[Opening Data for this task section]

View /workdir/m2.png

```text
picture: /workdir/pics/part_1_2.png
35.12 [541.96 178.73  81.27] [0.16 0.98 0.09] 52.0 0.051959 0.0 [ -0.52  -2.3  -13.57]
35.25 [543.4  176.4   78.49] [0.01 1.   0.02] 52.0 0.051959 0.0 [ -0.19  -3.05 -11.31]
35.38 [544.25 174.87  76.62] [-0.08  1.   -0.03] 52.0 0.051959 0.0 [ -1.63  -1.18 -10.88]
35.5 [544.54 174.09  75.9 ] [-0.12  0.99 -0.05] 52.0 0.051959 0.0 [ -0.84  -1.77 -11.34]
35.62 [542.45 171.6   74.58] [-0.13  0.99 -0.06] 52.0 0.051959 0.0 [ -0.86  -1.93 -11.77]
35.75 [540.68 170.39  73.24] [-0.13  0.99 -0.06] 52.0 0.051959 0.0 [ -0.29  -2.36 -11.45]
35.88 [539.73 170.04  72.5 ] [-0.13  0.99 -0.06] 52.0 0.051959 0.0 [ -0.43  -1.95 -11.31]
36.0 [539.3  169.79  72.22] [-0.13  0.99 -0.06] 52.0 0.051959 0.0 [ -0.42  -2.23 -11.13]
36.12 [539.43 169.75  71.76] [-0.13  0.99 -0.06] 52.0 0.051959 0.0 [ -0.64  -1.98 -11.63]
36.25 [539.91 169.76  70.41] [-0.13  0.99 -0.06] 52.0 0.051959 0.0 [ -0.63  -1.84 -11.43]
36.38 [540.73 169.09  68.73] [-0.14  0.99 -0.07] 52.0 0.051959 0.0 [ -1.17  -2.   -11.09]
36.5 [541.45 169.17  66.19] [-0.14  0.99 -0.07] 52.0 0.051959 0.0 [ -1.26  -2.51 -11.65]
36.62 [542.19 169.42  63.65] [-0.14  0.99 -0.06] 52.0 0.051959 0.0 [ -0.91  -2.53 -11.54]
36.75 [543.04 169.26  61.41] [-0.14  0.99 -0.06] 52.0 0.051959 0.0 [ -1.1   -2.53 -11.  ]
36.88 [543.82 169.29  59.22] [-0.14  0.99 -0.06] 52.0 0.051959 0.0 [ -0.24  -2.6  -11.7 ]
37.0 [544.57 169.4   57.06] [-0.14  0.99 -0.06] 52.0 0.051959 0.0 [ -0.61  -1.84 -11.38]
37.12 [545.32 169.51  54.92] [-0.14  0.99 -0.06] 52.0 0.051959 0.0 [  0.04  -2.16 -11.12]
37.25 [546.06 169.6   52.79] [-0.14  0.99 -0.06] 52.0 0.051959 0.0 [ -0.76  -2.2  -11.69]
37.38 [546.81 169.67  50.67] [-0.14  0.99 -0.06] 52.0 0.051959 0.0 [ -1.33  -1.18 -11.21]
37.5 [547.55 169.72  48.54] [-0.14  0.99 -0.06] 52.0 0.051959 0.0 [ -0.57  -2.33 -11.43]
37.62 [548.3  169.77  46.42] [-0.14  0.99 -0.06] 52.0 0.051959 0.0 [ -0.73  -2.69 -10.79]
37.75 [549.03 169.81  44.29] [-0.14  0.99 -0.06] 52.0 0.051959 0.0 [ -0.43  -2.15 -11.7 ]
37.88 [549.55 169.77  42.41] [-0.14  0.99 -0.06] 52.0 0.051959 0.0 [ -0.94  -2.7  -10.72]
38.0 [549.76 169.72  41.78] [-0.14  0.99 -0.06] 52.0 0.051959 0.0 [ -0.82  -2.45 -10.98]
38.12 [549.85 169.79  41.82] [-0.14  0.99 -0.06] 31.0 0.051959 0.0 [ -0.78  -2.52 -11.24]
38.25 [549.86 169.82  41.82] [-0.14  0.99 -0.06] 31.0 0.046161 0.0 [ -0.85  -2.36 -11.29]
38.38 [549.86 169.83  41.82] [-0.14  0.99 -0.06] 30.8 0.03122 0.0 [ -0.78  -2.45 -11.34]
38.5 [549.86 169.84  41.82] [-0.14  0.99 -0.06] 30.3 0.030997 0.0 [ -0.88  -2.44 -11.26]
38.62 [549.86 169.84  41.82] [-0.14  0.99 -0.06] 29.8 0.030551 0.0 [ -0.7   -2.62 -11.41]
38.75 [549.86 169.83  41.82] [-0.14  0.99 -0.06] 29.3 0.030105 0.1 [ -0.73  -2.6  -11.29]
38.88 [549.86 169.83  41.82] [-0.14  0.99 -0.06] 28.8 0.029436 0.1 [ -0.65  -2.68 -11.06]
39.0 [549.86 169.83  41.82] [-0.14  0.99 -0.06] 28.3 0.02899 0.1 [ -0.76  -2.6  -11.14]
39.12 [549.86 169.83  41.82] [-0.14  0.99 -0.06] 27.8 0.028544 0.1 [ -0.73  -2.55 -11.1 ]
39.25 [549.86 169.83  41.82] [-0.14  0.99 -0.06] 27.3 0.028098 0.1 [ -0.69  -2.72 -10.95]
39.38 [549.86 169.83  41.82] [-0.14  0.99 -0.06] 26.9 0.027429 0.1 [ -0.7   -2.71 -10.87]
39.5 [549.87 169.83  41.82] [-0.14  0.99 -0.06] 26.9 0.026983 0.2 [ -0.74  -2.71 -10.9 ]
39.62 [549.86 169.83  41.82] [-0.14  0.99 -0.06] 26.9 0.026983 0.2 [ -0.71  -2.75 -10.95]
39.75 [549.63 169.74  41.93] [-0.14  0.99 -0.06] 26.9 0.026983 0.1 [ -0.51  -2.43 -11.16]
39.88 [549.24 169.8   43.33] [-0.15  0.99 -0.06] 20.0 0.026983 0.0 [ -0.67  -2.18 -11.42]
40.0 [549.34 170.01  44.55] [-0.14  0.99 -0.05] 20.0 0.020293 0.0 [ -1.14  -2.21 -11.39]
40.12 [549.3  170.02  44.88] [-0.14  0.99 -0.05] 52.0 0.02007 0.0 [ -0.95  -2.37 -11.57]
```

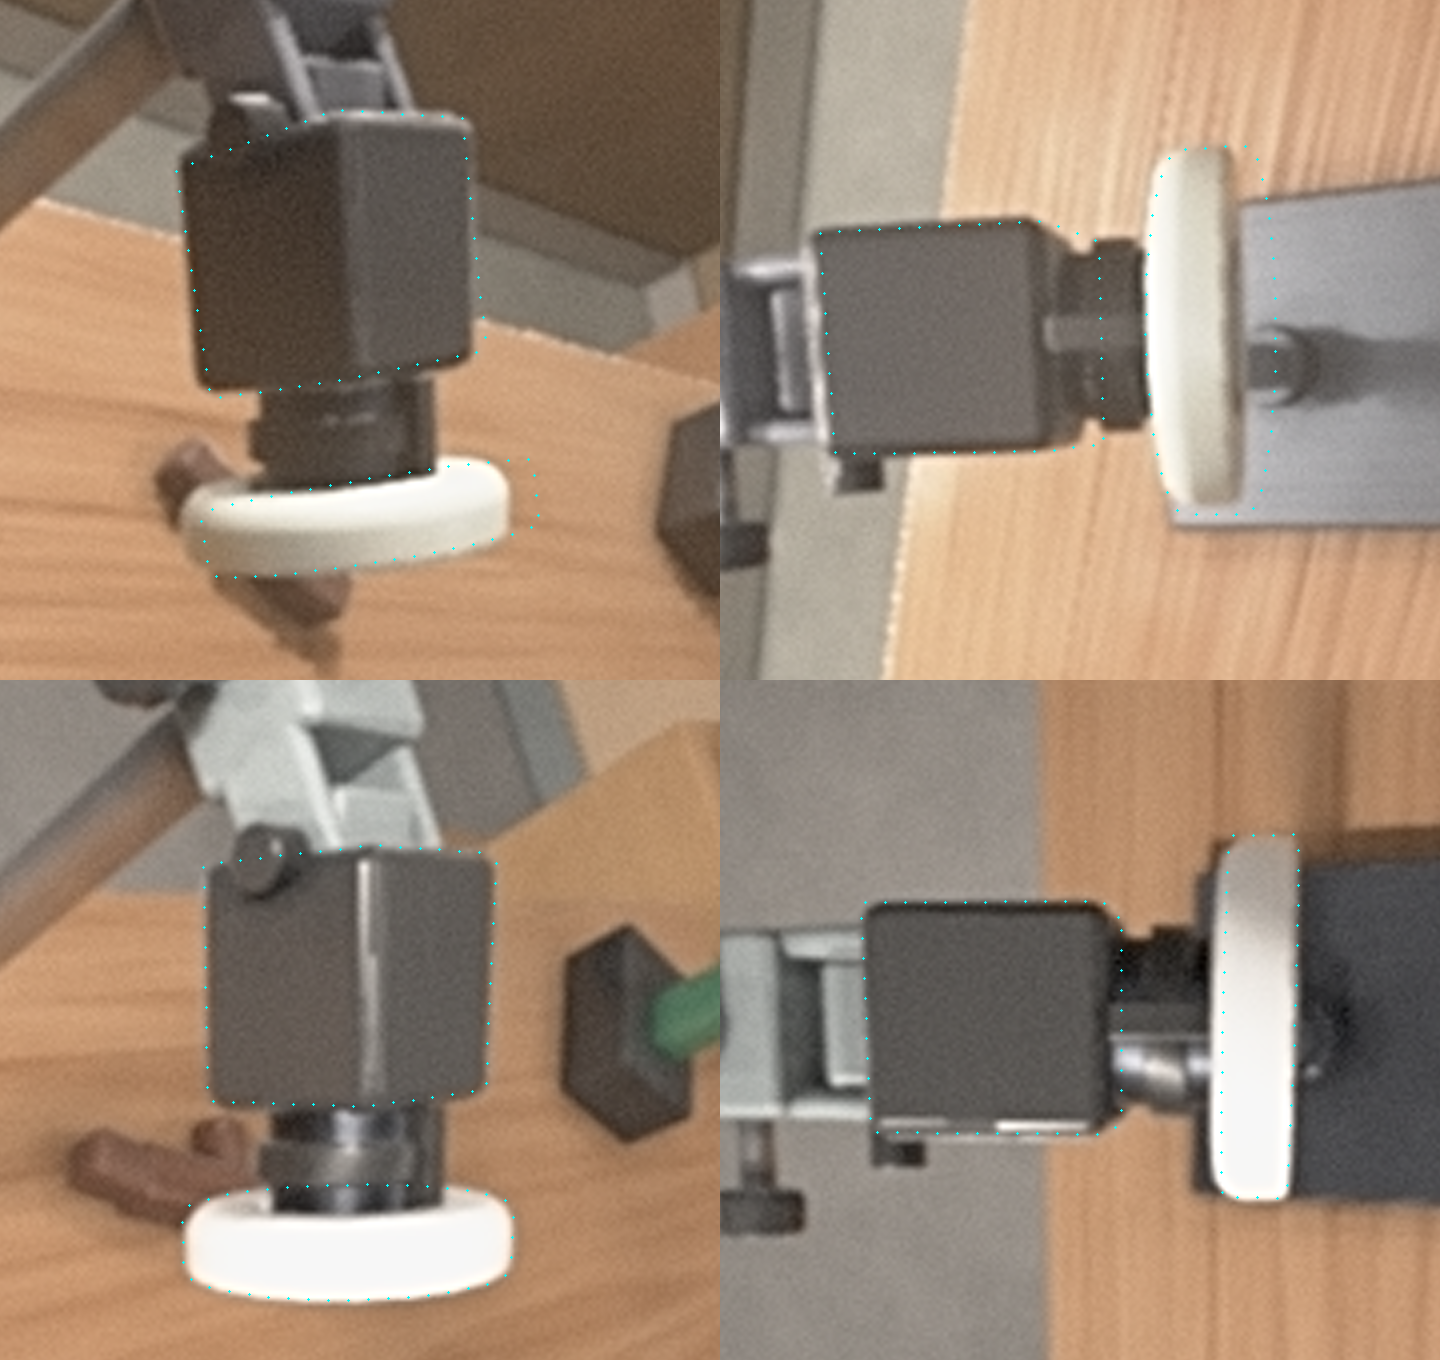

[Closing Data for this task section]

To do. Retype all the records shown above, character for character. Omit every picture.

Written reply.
View /workdir/m2.png

```text
picture: /workdir/pics/part_1_2.png
35.12 [541.96 178.73  81.27] [0.16 0.98 0.09] 52.0 0.051959 0.0 [ -0.52  -2.3  -13.57]
35.25 [543.4  176.4   78.49] [0.01 1.   0.02] 52.0 0.051959 0.0 [ -0.19  -3.05 -11.31]
35.38 [544.25 174.87  76.62] [-0.08  1.   -0.03] 52.0 0.051959 0.0 [ -1.63  -1.18 -10.88]
35.5 [544.54 174.09  75.9 ] [-0.12  0.99 -0.05] 52.0 0.051959 0.0 [ -0.84  -1.77 -11.34]
35.62 [542.45 171.6   74.58] [-0.13  0.99 -0.06] 52.0 0.051959 0.0 [ -0.86  -1.93 -11.77]
35.75 [540.68 170.39  73.24] [-0.13  0.99 -0.06] 52.0 0.051959 0.0 [ -0.29  -2.36 -11.45]
35.88 [539.73 170.04  72.5 ] [-0.13  0.99 -0.06] 52.0 0.051959 0.0 [ -0.43  -1.95 -11.31]
36.0 [539.3  169.79  72.22] [-0.13  0.99 -0.06] 52.0 0.051959 0.0 [ -0.42  -2.23 -11.13]
36.12 [539.43 169.75  71.76] [-0.13  0.99 -0.06] 52.0 0.051959 0.0 [ -0.64  -1.98 -11.63]
36.25 [539.91 169.76  70.41] [-0.13  0.99 -0.06] 52.0 0.051959 0.0 [ -0.63  -1.84 -11.43]
36.38 [540.73 169.09  68.73] [-0.14  0.99 -0.07] 52.0 0.051959 0.0 [ -1.17  -2.   -11.09]
36.5 [541.45 169.17  66.19] [-0.14  0.99 -0.07] 52.0 0.051959 0.0 [ -1.26  -2.51 -11.65]
36.62 [542.19 169.42  63.65] [-0.14  0.99 -0.06] 52.0 0.051959 0.0 [ -0.91  -2.53 -11.54]
36.75 [543.04 169.26  61.41] [-0.14  0.99 -0.06] 52.0 0.051959 0.0 [ -1.1   -2.53 -11.  ]
36.88 [543.82 169.29  59.22] [-0.14  0.99 -0.06] 52.0 0.051959 0.0 [ -0.24  -2.6  -11.7 ]
37.0 [544.57 169.4   57.06] [-0.14  0.99 -0.06] 52.0 0.051959 0.0 [ -0.61  -1.84 -11.38]
37.12 [545.32 169.51  54.92] [-0.14  0.99 -0.06] 52.0 0.051959 0.0 [  0.04  -2.16 -11.12]
37.25 [546.06 169.6   52.79] [-0.14  0.99 -0.06] 52.0 0.051959 0.0 [ -0.76  -2.2  -11.69]
37.38 [546.81 169.67  50.67] [-0.14  0.99 -0.06] 52.0 0.051959 0.0 [ -1.33  -1.18 -11.21]
37.5 [547.55 169.72  48.54] [-0.14  0.99 -0.06] 52.0 0.051959 0.0 [ -0.57  -2.33 -11.43]
37.62 [548.3  169.77  46.42] [-0.14  0.99 -0.06] 52.0 0.051959 0.0 [ -0.73  -2.69 -10.79]
37.75 [549.03 169.81  44.29] [-0.14  0.99 -0.06] 52.0 0.051959 0.0 [ -0.43  -2.15 -11.7 ]
37.88 [549.55 169.77  42.41] [-0.14  0.99 -0.06] 52.0 0.051959 0.0 [ -0.94  -2.7  -10.72]
38.0 [549.76 169.72  41.78] [-0.14  0.99 -0.06] 52.0 0.051959 0.0 [ -0.82  -2.45 -10.98]
38.12 [549.85 169.79  41.82] [-0.14  0.99 -0.06] 31.0 0.051959 0.0 [ -0.78  -2.52 -11.24]
38.25 [549.86 169.82  41.82] [-0.14  0.99 -0.06] 31.0 0.046161 0.0 [ -0.85  -2.36 -11.29]
38.38 [549.86 169.83  41.82] [-0.14  0.99 -0.06] 30.8 0.03122 0.0 [ -0.78  -2.45 -11.34]
38.5 [549.86 169.84  41.82] [-0.14  0.99 -0.06] 30.3 0.030997 0.0 [ -0.88  -2.44 -11.26]
38.62 [549.86 169.84  41.82] [-0.14  0.99 -0.06] 29.8 0.030551 0.0 [ -0.7   -2.62 -11.41]
38.75 [549.86 169.83  41.82] [-0.14  0.99 -0.06] 29.3 0.030105 0.1 [ -0.73  -2.6  -11.29]
38.88 [549.86 169.83  41.82] [-0.14  0.99 -0.06] 28.8 0.029436 0.1 [ -0.65  -2.68 -11.06]
39.0 [549.86 169.83  41.82] [-0.14  0.99 -0.06] 28.3 0.02899 0.1 [ -0.76  -2.6  -11.14]
39.12 [549.86 169.83  41.82] [-0.14  0.99 -0.06] 27.8 0.028544 0.1 [ -0.73  -2.55 -11.1 ]
39.25 [549.86 169.83  41.82] [-0.14  0.99 -0.06] 27.3 0.028098 0.1 [ -0.69  -2.72 -10.95]
39.38 [549.86 169.83  41.82] [-0.14  0.99 -0.06] 26.9 0.027429 0.1 [ -0.7   -2.71 -10.87]
39.5 [549.87 169.83  41.82] [-0.14  0.99 -0.06] 26.9 0.026983 0.2 [ -0.74  -2.71 -10.9 ]
39.62 [549.86 169.83  41.82] [-0.14  0.99 -0.06] 26.9 0.026983 0.2 [ -0.71  -2.75 -10.95]
39.75 [549.63 169.74  41.93] [-0.14  0.99 -0.06] 26.9 0.026983 0.1 [ -0.51  -2.43 -11.16]
39.88 [549.24 169.8   43.33] [-0.15  0.99 -0.06] 20.0 0.026983 0.0 [ -0.67  -2.18 -11.42]
40.0 [549.34 170.01  44.55] [-0.14  0.99 -0.05] 20.0 0.020293 0.0 [ -1.14  -2.21 -11.39]
40.12 [549.3  170.02  44.88] [-0.14  0.99 -0.05] 52.0 0.02007 0.0 [ -0.95  -2.37 -11.57]
```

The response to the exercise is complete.